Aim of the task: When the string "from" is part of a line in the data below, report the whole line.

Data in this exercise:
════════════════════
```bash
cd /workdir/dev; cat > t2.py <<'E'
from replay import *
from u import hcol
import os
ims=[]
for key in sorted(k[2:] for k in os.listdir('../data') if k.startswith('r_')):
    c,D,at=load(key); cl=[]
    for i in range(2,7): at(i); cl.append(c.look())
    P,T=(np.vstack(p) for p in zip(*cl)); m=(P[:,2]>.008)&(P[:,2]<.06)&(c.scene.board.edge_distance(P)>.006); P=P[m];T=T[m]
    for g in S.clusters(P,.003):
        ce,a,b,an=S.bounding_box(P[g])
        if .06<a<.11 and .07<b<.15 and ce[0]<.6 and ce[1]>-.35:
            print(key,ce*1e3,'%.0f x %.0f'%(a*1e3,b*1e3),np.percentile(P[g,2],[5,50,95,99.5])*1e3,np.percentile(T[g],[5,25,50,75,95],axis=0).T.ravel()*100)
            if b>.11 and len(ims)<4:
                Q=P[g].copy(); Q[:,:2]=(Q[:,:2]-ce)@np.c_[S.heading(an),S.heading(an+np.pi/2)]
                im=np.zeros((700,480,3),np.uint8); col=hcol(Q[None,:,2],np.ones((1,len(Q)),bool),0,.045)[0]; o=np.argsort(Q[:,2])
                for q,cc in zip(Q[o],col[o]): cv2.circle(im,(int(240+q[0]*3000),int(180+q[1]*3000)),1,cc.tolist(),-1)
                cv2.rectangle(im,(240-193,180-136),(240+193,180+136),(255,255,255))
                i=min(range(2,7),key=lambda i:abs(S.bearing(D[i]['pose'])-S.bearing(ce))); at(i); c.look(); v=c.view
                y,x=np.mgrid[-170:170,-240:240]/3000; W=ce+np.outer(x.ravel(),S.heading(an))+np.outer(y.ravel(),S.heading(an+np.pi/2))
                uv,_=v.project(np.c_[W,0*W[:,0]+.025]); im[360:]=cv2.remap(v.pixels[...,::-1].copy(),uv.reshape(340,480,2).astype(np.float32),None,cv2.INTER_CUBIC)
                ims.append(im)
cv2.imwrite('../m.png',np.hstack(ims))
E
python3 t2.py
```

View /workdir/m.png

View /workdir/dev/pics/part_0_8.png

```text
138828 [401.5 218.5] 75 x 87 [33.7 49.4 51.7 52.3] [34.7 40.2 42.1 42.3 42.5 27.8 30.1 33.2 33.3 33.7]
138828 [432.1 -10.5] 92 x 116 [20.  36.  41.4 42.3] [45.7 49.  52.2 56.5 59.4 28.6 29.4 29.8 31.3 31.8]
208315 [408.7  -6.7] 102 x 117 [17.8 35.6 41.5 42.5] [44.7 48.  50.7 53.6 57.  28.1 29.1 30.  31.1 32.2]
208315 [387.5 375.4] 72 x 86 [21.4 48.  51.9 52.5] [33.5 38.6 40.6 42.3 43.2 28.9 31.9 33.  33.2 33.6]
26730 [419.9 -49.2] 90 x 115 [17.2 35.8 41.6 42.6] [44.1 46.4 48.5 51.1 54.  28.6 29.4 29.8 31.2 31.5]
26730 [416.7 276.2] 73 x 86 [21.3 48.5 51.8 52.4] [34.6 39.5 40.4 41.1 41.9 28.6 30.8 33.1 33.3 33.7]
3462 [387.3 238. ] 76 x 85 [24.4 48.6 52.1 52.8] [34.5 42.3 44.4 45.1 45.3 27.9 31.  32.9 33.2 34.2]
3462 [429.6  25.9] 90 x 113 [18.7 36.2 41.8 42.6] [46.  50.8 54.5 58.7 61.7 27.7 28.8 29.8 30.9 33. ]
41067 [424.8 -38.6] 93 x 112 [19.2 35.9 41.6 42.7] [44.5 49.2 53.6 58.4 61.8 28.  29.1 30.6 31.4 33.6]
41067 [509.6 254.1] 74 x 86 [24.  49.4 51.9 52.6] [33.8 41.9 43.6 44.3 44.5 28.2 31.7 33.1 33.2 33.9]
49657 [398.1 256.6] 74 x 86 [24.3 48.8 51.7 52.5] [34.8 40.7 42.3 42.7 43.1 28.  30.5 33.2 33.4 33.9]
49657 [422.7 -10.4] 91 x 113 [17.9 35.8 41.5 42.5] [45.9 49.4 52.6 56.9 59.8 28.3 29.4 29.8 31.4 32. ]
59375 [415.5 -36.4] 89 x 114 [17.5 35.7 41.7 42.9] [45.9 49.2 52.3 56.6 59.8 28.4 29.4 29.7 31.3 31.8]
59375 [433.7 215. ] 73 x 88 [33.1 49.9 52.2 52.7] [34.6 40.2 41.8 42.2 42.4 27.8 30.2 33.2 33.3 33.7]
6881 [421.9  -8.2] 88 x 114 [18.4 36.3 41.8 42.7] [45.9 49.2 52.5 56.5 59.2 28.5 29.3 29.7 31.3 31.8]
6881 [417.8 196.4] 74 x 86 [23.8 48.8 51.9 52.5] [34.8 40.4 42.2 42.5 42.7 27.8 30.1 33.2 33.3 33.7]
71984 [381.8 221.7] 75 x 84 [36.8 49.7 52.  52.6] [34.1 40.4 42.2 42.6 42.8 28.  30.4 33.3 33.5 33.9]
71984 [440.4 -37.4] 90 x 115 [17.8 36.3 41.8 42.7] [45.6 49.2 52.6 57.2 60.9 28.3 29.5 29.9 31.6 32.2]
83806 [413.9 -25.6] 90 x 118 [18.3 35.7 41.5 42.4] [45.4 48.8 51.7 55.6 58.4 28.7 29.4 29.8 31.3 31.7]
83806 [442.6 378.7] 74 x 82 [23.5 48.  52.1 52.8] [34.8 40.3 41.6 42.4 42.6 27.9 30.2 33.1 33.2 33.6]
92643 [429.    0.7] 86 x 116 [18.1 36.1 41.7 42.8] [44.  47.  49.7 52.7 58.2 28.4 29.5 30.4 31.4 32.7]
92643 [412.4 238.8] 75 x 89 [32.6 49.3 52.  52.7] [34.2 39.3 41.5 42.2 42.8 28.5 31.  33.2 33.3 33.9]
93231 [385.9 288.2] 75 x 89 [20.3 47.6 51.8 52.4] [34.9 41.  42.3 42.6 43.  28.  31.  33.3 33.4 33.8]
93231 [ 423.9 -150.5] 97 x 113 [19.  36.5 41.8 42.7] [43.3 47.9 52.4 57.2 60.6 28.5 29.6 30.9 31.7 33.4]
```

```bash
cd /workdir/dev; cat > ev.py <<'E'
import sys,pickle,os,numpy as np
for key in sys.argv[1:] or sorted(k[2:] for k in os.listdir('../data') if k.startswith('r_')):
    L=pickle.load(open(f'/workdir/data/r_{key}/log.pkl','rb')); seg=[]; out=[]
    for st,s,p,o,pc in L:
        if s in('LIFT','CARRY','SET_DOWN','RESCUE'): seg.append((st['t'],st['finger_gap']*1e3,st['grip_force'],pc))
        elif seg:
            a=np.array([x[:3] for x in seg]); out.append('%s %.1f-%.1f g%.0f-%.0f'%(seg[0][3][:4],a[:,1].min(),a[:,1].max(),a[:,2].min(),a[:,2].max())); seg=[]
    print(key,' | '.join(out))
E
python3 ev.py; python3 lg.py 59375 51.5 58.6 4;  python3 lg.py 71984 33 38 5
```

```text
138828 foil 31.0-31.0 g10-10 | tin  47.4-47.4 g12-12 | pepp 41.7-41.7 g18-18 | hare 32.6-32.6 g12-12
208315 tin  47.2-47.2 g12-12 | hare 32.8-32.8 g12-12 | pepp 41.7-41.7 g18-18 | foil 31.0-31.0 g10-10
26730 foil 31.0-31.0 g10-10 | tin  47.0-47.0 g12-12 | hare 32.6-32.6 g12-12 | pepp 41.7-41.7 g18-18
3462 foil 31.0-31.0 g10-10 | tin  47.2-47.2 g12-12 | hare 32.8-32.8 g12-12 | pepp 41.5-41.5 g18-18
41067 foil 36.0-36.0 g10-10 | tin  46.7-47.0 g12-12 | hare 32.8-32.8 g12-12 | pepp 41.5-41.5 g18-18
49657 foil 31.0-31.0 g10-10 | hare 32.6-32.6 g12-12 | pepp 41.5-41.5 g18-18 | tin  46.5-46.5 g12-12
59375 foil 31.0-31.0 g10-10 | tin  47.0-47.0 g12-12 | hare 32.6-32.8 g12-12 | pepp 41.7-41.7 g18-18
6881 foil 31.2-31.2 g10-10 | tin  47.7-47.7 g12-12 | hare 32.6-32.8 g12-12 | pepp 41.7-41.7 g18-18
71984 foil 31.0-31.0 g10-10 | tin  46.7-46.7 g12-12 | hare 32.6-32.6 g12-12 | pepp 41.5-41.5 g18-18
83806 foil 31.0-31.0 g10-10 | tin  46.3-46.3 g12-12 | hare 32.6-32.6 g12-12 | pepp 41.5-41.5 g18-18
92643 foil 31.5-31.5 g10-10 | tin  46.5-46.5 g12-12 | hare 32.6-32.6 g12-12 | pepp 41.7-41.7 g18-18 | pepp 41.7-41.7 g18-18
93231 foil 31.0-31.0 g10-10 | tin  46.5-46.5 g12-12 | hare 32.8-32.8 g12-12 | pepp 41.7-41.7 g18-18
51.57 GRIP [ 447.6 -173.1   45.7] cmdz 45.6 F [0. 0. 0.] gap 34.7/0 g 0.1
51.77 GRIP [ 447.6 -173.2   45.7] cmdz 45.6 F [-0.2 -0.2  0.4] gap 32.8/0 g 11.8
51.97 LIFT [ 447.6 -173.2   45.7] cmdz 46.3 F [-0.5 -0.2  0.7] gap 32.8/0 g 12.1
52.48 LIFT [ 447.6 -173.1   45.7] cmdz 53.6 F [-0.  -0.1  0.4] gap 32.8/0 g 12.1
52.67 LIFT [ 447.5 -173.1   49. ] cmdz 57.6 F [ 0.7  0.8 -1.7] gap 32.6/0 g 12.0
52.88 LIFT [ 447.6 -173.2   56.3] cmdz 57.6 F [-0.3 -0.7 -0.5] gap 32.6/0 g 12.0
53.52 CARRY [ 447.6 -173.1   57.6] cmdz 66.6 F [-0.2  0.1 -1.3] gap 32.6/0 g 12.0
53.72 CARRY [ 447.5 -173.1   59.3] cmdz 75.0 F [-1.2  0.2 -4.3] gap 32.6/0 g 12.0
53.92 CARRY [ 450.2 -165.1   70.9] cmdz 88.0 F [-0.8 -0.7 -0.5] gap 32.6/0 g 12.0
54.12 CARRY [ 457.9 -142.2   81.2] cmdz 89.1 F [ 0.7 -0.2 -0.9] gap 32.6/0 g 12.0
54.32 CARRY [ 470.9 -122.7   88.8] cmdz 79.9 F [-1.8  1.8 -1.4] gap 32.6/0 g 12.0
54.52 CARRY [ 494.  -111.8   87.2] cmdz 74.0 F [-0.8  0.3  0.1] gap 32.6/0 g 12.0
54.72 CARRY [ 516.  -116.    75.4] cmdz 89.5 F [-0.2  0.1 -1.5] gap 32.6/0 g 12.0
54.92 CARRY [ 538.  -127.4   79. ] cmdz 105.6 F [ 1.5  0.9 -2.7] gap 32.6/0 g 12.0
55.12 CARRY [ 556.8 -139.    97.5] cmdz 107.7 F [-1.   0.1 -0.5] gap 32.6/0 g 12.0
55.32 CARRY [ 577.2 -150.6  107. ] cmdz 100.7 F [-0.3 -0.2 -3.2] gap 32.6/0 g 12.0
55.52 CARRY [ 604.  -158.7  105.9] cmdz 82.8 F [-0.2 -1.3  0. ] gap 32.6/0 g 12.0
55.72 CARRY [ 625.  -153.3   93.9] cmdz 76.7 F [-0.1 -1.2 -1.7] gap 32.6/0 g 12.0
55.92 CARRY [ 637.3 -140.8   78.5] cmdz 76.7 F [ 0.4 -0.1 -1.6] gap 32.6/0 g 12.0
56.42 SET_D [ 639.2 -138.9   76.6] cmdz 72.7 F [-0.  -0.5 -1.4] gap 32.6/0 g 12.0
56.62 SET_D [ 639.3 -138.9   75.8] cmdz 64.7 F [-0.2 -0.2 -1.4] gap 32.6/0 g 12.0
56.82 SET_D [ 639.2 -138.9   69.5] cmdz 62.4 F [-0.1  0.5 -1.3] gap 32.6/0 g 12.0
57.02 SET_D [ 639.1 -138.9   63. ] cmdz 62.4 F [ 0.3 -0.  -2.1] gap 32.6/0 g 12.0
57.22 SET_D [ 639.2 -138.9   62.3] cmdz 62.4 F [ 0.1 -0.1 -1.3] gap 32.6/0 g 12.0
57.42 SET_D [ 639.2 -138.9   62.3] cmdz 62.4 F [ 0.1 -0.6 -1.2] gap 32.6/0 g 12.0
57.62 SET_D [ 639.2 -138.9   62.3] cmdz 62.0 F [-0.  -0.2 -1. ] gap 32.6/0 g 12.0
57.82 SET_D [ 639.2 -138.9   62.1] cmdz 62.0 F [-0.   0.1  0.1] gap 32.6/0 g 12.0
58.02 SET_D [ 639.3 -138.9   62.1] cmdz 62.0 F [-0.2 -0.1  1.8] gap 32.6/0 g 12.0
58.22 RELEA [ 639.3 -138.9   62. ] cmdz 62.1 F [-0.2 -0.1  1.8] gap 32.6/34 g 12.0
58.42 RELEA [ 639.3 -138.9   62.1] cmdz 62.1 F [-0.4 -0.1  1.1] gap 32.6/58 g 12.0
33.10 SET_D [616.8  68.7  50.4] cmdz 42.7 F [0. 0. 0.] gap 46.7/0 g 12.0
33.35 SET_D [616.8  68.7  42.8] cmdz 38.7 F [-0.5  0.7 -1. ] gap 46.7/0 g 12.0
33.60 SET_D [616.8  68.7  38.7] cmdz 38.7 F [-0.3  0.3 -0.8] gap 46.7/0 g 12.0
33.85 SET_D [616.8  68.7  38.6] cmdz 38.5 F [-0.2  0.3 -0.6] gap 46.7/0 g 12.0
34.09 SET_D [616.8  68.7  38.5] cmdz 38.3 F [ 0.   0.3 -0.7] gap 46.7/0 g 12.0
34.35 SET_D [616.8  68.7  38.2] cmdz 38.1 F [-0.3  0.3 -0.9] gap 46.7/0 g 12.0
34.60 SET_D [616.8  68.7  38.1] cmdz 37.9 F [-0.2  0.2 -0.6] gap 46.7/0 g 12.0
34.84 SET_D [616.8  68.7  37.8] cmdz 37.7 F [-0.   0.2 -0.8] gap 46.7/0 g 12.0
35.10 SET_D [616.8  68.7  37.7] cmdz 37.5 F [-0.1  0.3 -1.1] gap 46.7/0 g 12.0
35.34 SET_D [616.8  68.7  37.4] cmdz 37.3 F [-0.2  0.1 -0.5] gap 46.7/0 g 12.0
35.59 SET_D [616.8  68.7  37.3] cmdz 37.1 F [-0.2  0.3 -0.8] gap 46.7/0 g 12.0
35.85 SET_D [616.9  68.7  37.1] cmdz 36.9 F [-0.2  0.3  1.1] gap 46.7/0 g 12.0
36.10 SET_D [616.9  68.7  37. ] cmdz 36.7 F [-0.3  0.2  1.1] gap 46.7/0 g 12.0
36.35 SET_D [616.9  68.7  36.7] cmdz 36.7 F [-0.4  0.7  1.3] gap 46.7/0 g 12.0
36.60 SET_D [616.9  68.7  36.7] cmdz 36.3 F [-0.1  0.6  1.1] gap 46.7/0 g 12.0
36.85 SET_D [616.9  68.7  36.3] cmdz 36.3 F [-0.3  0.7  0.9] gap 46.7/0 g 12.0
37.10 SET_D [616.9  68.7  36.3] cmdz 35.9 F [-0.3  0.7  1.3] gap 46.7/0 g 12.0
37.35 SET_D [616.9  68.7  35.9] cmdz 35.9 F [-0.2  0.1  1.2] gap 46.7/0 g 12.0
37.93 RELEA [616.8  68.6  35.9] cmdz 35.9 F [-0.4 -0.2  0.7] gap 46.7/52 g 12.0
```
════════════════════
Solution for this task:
from replay import *
from u import hcol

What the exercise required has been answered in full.